General Issue Category
(Industry agnostic)

Disclosure Topics (Industry specific) for: Containers & Packaging

GHG Emissions
  • Greenhouse Gas Emissions

    The Containers & Packaging industry generates direct (Scope 1) greenhouse gas (GHG) emissions from fossil fuel combustion in manufacturing and cogeneration processes. GHG emissions may result in regulatory compliance costs or penalties and operating risks for entities. However, the financial effects may vary depending on the magnitude of emissions and the prevailing emissions regulations. The industry may be subject to increasingly stringent regulations as countries try to limit or reduce emissions. Entities that cost-effectively manage GHG emissions through greater energy efficiency, the use of alternative fuels or manufacturing process advances could benefit from improved operating efficiency and reduced regulatory risk, among other financial benefits.
Air Quality
  • Air Quality

    In addition to greenhouse gases (GHGs), containers and packaging manufacturing may produce air emissions, which may include sulphur dioxides (SOx), nitrogen oxides (NOx) and particulate matter (PM). As with GHGs, these emissions typically stem from fuel combustion to produce energy. Relative to other industries, the Containers & Packaging industry is a significant source of some of these emissions. Although related financial effects may vary depending on the magnitude of emissions and the prevailing regulations, entities face operating costs, regulatory compliance costs, regulatory penalties in the event of non-compliance and capital expenditures related to emissions management. As such, entities may manage the issue through technological process improvements or other strategies that can mitigate such impacts, improving financial performance and enhancing brand value.
Energy Management
  • Energy Management

    Containers and packaging manufacturing is energy-intensive, with energy used to power processing units, cogeneration plants, machinery and non-manufacturing facilities. The type of energy used, amount consumed and energy management strategies depend on the type of products manufactured. Typically, fossil fuels such as natural gas and biomass are the predominant form of energy used, while purchased electricity also may be a significant share. Therefore, energy purchases may be a significant share of production costs. An entity’s energy mix may include energy generated on site, purchased grid electricity and fossil fuels, and renewable and alternative energy. Trade-offs in the use of such energy sources include cost, reliability of supply, related water use and air emissions, and regulatory compliance and risk. As such, an entity’s energy intensity and energy sourcing decisions may affect its operating efficiency and risk profile over time.
Water & Wastewater Management
  • Water Management

    Containers and packaging manufacturing requires water for various stages of production including in raw materials processing, process cooling and steam generation at on site cogeneration plants.

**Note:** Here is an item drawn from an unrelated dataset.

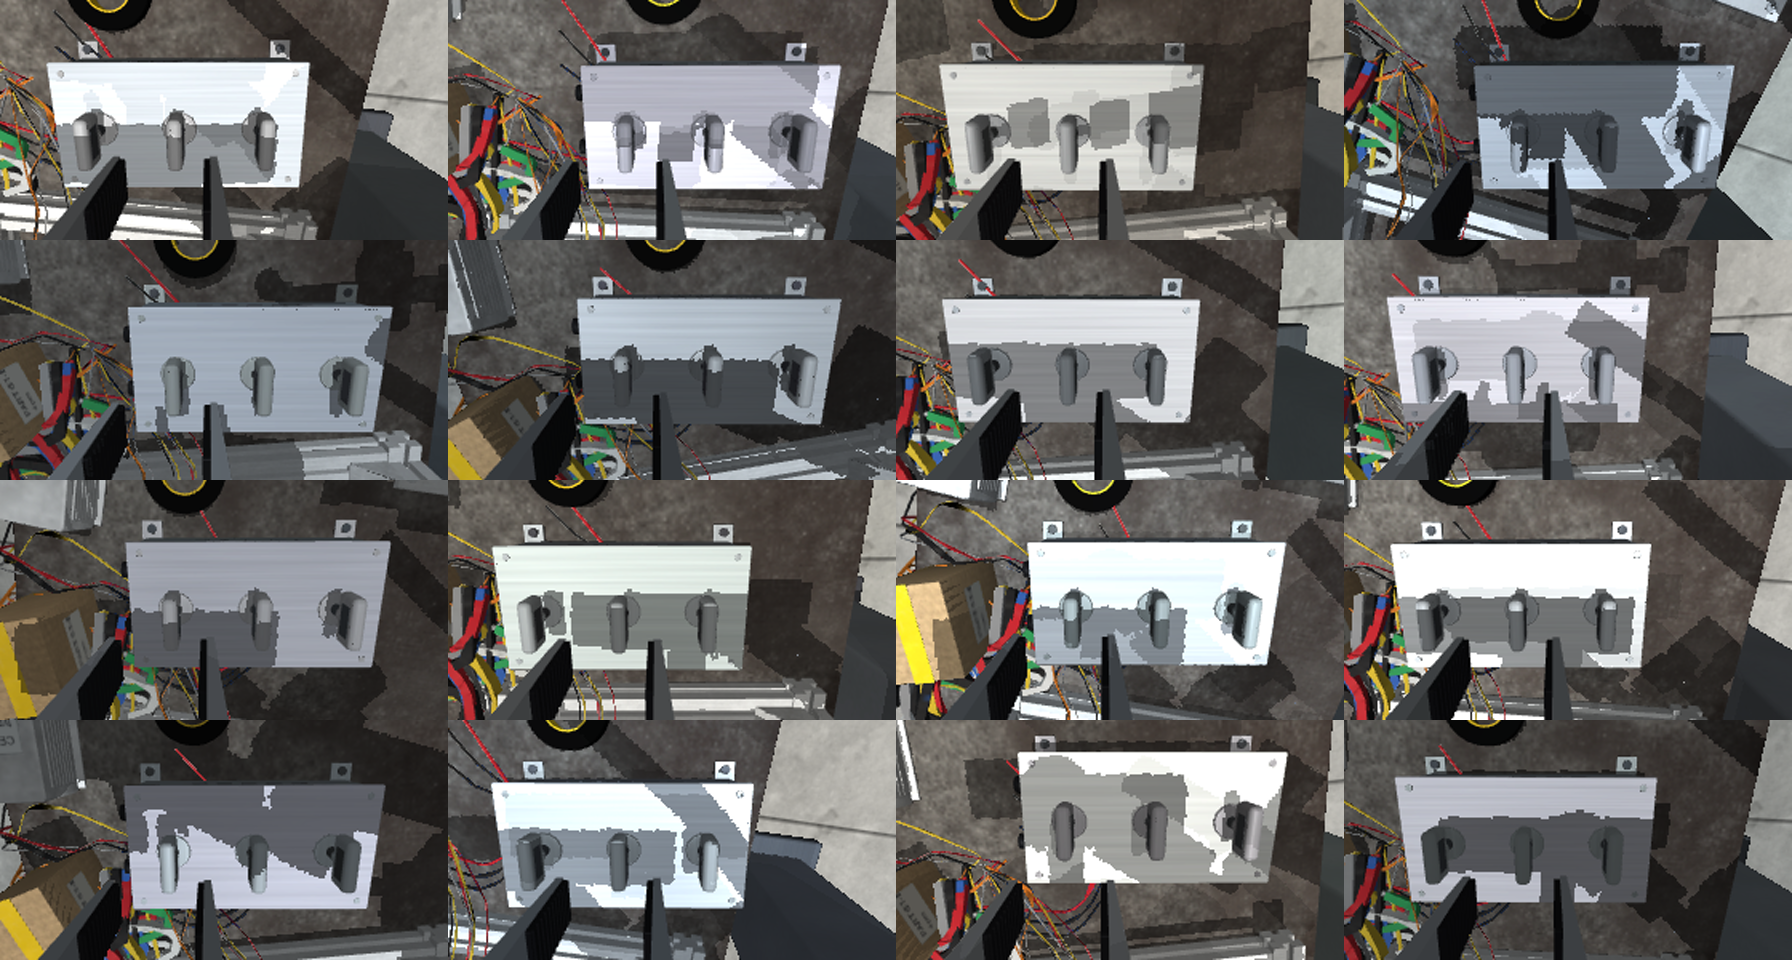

Long-term historical increases in water scarcity and cost, and expectations of continued increases—because of over-consumption and reduced supplies resulting from population growth and shifts, pollution and climate change—show the importance of water management. Water scarcity may result in a higher risk of operational disruption for entities with water-intensive operations, and can increase water procurement costs and capital expenditures. Meanwhile, containers and packaging manufacturing may generate process wastewater that must be treated before disposal. Non-compliance with water quality regulations may result in regulatory compliance and mitigation costs or legal expenses stemming from litigation. Reducing water use and consumption through increased efficiency and other water management strategies may result in lower operating costs over time and may mitigate financial effects of regulations, water supply shortages and community-related disruptions of operations.
Waste & Hazardous Materials Management
  • Waste Management

    Containers and packaging manufacturing may generate hazardous process waste which may include heavy metals, spent acids, catalysts and wastewater treatment sludge. Entities face regulatory and operational challenges in managing waste because some wastes are subject to regulations pertaining to its transport, treatment, storage and disposal. Waste management strategies include reduced generation, effective treatment and disposal, and recycling and recovery, if possible. Such activities, while requiring initial investment or operating costs, may reduce an entity’s long-term cost structure and mitigate the risk of remediation liabilities or regulatory penalties.
Product Quality & Safety
  • Product Safety

    Container and packaging product safety is a critical factor for the industry since many products are used in consumer-facing applications including in the food and healthcare industries. Aspects of packaging safety include physical hazards and the presence of potentially hazardous chemical substances. In the event of a product safety incident, products may be recalled or require redesign, possibly increasing costs to the manufacturer and resulting in reduced revenue and adverse impacts to brand value. As such, entities that proactively manage product safety risks may enhance their brand reputation and reduce adverse financial impacts.
Product Design & Lifecycle Management
  • Product Lifecycle Management

    Containers and packaging entities face opportunities and challenges associated with the potential environmental impacts of their products throughout their lifecycle. Designing products with reduced use-phase and end-of-life environmental impacts is an important opportunity for manufacturers. Demand for packaging produced with safer chemicals and using recycled and renewable materials continues to grow, along with demand for recyclable, reusable and compostable products. Although the lifecycle impact of products depends largely on their use and disposal, entities that effectively optimise such attributes during the design phase may gain a competitive advantage.
Supply Chain Management
  • Supply Chain Management

    Containers and packaging manufacturing uses large quantities of raw materials including wood fibre and aluminium. Sustainable production of these materials is an important supply chain consideration for entities in the industry because adverse environmental impacts could increase materials costs and affect the brand value of entities. To mitigate such risks, entities may implement supply chain vetting practices and implement third-party standards within internal operations and suppliers that certify that the materials were produced in a sustainable manner. Additionally, such actions may raise brand value and meet customer demand for sustainably produced packaging products, providing access to new markets and growth opportunities.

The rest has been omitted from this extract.